Anyway, I think people will be most pleased with this version, when its released. Much more in line with what I envisioned initially, but with all the extra know-how I have accumulated since Large World Fits All was started.

Stay tuned! I won't let you down! :D
 
Thats great! Take your time, we all have real lives, well at least some of us ;)
So my wife keeps reminding me! :D Things are coming along well though! Soon!

ColBashar: Thanks for those suggestions! The method for the second is obsolete now anyway, because of how I am handling map sizes now, but it still was helpful as the same concept I was able to use in another area! You are my guru!
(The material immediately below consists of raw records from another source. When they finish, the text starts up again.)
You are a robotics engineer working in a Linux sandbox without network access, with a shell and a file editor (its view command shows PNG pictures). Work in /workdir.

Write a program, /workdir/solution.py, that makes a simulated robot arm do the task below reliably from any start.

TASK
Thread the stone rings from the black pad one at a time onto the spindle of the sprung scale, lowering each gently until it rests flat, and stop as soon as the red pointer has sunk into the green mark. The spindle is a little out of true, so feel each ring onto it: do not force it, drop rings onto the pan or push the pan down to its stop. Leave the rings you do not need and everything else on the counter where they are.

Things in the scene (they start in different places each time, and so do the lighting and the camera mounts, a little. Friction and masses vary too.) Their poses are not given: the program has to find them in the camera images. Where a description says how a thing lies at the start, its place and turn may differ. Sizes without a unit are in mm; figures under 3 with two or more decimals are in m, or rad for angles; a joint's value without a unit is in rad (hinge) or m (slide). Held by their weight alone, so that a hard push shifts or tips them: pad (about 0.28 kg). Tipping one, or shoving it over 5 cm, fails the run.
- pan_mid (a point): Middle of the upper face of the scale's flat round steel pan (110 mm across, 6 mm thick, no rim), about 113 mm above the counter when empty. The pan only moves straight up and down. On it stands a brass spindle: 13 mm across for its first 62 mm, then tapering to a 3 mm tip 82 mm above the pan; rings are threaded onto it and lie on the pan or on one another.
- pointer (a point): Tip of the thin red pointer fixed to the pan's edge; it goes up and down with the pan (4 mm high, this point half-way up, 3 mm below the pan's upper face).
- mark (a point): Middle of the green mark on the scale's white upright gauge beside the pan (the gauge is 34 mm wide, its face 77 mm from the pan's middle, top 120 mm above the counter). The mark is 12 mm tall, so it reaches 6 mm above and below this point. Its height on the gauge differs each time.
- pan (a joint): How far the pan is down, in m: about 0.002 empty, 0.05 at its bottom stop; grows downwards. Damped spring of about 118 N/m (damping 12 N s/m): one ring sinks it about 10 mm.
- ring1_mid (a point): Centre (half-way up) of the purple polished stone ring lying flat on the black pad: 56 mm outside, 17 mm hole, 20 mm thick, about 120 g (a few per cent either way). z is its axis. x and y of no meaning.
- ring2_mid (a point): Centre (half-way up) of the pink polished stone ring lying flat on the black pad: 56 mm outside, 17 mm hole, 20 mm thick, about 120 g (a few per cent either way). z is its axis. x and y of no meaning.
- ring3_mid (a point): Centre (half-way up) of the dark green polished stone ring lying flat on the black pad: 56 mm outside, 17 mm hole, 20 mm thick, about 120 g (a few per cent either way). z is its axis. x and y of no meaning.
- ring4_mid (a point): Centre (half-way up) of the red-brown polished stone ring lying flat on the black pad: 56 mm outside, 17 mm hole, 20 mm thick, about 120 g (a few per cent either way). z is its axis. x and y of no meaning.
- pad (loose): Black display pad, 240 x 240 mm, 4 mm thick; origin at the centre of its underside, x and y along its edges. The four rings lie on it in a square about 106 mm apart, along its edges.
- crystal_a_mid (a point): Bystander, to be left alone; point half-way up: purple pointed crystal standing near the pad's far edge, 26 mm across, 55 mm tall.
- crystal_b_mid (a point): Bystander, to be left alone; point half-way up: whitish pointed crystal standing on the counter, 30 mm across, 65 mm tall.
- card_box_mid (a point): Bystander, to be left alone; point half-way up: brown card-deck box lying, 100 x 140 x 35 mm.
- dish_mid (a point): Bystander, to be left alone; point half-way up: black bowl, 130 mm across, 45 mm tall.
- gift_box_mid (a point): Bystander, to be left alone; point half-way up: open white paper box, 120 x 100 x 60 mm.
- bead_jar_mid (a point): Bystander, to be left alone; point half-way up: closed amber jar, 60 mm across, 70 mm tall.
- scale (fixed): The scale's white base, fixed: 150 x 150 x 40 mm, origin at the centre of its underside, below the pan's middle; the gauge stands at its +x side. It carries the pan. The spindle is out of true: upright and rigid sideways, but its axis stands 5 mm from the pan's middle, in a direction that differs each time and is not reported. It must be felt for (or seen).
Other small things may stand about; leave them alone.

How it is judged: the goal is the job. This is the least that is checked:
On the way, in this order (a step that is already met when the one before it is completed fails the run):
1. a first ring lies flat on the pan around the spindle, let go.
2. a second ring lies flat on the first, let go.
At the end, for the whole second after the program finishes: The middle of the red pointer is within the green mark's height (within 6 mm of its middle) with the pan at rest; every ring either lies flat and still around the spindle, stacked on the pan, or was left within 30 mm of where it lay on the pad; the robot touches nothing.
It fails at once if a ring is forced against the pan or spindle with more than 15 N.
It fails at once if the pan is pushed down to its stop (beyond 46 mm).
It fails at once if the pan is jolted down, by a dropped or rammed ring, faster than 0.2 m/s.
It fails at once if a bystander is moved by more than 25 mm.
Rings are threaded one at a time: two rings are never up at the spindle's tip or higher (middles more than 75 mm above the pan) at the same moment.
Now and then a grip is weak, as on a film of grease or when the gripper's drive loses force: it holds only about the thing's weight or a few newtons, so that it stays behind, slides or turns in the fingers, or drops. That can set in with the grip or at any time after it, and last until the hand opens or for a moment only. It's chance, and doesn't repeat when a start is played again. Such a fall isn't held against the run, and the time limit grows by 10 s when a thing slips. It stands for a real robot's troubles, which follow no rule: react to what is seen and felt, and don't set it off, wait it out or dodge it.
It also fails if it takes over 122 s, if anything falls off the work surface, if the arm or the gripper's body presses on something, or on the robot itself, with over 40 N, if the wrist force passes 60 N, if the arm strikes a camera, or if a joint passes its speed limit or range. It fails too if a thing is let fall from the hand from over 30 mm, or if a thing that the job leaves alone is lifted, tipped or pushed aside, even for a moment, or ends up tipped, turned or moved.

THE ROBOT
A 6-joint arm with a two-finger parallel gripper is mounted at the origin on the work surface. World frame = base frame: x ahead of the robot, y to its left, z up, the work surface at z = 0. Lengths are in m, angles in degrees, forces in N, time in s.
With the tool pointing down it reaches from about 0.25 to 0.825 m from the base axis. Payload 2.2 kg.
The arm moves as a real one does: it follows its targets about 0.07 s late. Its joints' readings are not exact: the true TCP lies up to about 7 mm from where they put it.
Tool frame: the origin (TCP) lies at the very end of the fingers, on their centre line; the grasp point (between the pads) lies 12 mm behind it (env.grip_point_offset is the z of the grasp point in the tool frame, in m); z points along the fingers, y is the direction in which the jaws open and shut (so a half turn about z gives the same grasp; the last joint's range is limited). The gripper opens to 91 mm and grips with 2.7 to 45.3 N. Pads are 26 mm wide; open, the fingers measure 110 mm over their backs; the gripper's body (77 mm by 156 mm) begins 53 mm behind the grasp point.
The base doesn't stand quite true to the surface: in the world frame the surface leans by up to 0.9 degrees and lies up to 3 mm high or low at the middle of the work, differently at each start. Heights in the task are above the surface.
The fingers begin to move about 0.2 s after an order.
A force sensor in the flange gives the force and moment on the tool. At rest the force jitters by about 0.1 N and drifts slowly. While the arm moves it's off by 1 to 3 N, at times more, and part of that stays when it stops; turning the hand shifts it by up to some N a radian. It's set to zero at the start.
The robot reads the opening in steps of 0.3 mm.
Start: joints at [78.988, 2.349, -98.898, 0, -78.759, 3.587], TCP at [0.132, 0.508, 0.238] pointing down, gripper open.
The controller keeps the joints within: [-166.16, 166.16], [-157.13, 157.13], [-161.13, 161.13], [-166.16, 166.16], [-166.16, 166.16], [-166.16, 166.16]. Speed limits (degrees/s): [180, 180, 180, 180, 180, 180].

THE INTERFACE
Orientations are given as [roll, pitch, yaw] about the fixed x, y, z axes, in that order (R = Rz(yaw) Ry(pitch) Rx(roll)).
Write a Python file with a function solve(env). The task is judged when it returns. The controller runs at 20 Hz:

Is it pretty sad that I JUST clued in that lua is very similar to C? Mind you I haven't farted around in C since Borland C++ 4.0 was new, which may be why... it's amazing what you can and can't remember over a period of time! lol

Cheers, back to work with me!
 
Heya ColBashar, or anyone else that's listening...

is there an easy way to convert a float value into an interger in lua? (IE: round and trim decimals to nearest whole number?

I'll be damned if I can find it in the LUA reference, but my eyes have had it today...

Cheers for the tip!
 
Figured it out.... :D

attached a sneak peek of Beta 4, attached to this post. Zip just contains the WorldsUnlimited.lua...

Some tweaking left here and there, but I hope to have it ready by weekend....

Cheers!

**SNIP**

(removed file, Beta 4 is ready.)
 
Heya ColBashar, or anyone else that's listening...

is there an easy way to convert a float value into an interger in lua? (IE: round and trim decimals to nearest whole number?

I'll be damned if I can find it in the LUA reference, but my eyes have had it today...

Cheers for the tip!

use math.floor(x) to truncate floats to ints. Of course, there are no actual ints in lua.